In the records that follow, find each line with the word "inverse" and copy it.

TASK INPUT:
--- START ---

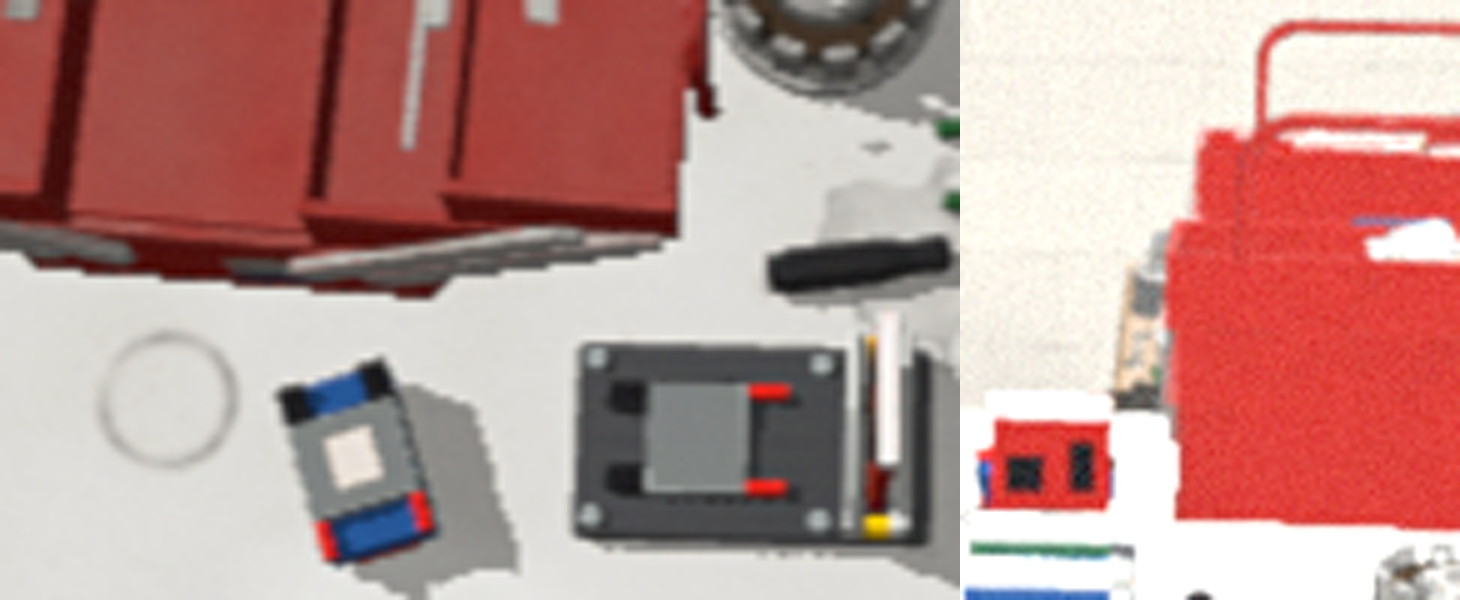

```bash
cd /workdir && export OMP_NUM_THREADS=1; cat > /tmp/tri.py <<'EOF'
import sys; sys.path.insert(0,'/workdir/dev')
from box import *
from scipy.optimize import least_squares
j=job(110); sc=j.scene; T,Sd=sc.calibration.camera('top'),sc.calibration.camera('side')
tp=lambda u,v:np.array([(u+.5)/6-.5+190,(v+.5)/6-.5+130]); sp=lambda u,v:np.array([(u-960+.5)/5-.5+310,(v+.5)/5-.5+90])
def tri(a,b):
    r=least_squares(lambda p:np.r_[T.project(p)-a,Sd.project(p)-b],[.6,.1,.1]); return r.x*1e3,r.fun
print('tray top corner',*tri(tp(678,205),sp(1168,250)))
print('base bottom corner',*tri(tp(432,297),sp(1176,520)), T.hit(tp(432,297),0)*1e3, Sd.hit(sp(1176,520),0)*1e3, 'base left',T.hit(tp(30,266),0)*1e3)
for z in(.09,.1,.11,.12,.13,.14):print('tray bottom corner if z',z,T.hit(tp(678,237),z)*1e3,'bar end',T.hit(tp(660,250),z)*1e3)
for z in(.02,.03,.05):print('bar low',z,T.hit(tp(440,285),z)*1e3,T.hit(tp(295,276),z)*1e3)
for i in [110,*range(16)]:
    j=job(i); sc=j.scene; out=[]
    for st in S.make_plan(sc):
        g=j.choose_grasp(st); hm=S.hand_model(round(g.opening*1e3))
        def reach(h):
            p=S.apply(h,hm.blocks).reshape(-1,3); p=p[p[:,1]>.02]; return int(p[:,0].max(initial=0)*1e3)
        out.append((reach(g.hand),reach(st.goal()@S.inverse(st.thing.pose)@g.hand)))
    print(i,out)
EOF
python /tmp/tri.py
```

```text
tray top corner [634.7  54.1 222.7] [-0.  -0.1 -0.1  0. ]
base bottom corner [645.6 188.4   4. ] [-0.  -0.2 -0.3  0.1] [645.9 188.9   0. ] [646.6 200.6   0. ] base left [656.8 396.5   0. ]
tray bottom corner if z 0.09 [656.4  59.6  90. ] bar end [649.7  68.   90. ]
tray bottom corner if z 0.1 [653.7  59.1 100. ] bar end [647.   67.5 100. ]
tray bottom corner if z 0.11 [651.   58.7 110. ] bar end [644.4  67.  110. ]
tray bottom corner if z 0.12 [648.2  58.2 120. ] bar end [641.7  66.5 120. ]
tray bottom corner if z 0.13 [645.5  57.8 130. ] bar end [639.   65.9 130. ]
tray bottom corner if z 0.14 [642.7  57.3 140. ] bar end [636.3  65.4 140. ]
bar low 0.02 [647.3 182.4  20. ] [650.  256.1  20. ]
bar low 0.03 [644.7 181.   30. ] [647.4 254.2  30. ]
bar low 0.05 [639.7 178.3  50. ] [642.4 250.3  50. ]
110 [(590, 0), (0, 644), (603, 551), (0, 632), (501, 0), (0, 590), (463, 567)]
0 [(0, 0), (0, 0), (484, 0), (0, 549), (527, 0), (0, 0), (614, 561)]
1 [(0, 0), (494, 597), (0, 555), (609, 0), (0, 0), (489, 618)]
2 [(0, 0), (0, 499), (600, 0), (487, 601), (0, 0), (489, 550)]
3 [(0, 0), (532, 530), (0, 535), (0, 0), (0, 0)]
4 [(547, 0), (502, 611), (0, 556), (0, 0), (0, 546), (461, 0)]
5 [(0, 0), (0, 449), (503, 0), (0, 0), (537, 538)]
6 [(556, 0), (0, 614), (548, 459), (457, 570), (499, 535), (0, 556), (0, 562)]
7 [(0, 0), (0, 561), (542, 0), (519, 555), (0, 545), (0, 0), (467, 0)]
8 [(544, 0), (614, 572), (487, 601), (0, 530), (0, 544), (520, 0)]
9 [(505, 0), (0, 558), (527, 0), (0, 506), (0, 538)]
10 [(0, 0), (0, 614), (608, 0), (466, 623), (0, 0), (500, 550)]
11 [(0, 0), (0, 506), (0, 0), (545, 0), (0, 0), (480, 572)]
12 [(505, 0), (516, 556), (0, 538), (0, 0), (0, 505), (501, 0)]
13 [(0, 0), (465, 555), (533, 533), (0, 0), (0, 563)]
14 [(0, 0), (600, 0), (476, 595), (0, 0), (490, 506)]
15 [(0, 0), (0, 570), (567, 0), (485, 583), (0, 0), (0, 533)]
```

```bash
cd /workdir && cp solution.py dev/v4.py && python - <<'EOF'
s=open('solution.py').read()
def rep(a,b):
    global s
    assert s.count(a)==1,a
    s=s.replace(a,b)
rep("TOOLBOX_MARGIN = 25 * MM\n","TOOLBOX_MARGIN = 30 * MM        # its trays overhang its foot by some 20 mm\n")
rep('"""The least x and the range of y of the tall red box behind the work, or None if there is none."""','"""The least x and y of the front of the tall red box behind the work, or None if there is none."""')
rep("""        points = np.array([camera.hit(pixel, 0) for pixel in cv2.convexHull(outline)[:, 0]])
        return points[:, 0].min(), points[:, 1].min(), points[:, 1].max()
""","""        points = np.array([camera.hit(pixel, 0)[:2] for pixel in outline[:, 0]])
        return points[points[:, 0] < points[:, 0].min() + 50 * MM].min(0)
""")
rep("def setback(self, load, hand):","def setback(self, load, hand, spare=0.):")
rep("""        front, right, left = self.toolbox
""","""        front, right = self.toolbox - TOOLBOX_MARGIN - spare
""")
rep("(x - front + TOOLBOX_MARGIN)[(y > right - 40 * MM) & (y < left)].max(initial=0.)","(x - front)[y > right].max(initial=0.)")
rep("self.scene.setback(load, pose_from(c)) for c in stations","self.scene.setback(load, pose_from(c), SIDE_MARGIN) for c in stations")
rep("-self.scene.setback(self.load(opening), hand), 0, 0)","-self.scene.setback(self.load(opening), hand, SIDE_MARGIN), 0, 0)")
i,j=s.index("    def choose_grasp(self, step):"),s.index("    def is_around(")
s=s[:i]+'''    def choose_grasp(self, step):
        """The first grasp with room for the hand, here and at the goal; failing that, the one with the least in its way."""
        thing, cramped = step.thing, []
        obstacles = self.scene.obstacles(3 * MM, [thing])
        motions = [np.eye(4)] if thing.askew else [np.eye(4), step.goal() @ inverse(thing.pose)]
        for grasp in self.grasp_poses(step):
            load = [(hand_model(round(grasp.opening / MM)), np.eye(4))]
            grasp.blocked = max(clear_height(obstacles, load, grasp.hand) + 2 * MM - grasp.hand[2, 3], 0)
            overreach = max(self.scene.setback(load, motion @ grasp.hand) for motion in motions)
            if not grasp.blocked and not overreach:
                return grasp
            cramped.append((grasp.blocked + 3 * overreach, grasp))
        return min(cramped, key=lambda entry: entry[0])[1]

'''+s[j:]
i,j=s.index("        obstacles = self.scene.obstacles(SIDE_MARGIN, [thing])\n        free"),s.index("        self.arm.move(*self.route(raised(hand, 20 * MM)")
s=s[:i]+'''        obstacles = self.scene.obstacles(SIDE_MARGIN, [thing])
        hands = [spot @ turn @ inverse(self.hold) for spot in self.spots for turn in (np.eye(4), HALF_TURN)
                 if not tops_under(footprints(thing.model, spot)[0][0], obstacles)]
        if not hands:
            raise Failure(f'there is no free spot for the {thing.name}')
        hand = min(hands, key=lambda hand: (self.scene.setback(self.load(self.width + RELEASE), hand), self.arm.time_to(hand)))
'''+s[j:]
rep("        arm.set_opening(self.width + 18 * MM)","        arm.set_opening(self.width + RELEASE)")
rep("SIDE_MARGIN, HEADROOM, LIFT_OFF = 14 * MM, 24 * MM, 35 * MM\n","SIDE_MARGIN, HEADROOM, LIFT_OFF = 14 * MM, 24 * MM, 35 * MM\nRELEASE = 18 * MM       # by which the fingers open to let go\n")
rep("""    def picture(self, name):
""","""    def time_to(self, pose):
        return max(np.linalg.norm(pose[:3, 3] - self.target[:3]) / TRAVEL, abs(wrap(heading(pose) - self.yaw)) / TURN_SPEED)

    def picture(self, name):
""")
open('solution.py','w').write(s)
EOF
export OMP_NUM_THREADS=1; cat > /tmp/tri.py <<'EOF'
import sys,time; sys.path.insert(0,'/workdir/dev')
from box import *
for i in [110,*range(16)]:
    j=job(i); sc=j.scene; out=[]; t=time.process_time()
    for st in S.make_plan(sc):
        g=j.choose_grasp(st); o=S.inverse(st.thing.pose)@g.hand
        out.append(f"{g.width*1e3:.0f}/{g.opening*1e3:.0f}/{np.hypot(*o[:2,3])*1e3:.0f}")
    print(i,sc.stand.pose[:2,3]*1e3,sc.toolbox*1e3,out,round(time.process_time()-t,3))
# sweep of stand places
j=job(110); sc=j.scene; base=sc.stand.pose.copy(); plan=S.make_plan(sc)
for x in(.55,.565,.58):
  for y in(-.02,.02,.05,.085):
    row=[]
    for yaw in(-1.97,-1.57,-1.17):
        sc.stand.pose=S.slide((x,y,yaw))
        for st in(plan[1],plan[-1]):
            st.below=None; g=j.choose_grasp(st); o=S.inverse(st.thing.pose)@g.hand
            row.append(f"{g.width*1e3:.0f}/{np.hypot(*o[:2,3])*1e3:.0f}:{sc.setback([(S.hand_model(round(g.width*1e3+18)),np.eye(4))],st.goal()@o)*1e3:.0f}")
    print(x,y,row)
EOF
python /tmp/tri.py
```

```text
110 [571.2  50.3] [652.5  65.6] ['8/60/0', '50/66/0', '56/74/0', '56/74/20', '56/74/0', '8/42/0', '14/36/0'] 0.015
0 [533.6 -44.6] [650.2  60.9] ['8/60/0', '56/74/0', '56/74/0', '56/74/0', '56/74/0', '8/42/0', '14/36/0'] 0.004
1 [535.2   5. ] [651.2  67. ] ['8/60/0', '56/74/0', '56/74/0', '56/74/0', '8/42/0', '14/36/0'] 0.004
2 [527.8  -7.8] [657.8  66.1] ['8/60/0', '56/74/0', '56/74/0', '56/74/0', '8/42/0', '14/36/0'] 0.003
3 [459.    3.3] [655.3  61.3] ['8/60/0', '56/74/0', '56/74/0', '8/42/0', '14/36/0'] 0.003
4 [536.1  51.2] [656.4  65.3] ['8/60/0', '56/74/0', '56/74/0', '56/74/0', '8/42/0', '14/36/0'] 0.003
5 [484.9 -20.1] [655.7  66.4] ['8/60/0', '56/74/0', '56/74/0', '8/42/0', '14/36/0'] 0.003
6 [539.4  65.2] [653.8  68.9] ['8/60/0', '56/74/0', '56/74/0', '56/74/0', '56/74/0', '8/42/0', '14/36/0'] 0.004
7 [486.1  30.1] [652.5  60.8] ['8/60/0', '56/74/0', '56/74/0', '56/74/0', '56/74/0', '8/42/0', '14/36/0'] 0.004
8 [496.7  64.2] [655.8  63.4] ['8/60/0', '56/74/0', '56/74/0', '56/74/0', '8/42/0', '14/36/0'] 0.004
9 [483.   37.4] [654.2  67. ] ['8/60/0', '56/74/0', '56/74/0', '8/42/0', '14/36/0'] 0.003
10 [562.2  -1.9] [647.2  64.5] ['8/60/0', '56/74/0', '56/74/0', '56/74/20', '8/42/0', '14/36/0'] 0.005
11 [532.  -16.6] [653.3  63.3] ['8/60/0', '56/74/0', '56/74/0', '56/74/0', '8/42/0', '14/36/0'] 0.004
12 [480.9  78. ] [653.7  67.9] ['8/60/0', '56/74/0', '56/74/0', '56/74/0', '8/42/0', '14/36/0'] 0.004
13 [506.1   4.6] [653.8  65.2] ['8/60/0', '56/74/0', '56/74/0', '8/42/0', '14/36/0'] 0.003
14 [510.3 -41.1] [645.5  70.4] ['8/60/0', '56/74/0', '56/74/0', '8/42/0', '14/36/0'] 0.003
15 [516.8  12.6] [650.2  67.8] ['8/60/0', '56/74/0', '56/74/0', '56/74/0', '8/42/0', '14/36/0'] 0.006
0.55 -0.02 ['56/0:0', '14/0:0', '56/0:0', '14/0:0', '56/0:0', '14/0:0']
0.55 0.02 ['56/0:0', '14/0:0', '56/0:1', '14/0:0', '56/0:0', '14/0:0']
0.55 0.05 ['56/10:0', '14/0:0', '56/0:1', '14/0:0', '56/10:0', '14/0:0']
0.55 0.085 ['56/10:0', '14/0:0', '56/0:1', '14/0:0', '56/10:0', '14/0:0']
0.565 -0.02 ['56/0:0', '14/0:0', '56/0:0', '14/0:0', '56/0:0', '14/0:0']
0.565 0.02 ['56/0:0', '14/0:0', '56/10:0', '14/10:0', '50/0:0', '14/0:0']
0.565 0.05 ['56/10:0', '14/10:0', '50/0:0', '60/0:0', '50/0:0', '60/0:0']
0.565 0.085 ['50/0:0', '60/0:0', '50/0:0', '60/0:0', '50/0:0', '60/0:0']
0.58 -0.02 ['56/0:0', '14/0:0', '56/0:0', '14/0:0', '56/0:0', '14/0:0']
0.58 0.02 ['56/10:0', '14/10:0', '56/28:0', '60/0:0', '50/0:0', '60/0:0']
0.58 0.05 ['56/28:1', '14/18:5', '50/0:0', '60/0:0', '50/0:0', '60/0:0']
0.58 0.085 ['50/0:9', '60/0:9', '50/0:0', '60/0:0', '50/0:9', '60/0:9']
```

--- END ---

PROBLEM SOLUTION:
        out.append((reach(g.hand),reach(st.goal()@S.inverse(st.thing.pose)@g.hand)))
        motions = [np.eye(4)] if thing.askew else [np.eye(4), step.goal() @ inverse(thing.pose)]
        hands = [spot @ turn @ inverse(self.hold) for spot in self.spots for turn in (np.eye(4), HALF_TURN)
        g=j.choose_grasp(st); o=S.inverse(st.thing.pose)@g.hand
            st.below=None; g=j.choose_grasp(st); o=S.inverse(st.thing.pose)@g.hand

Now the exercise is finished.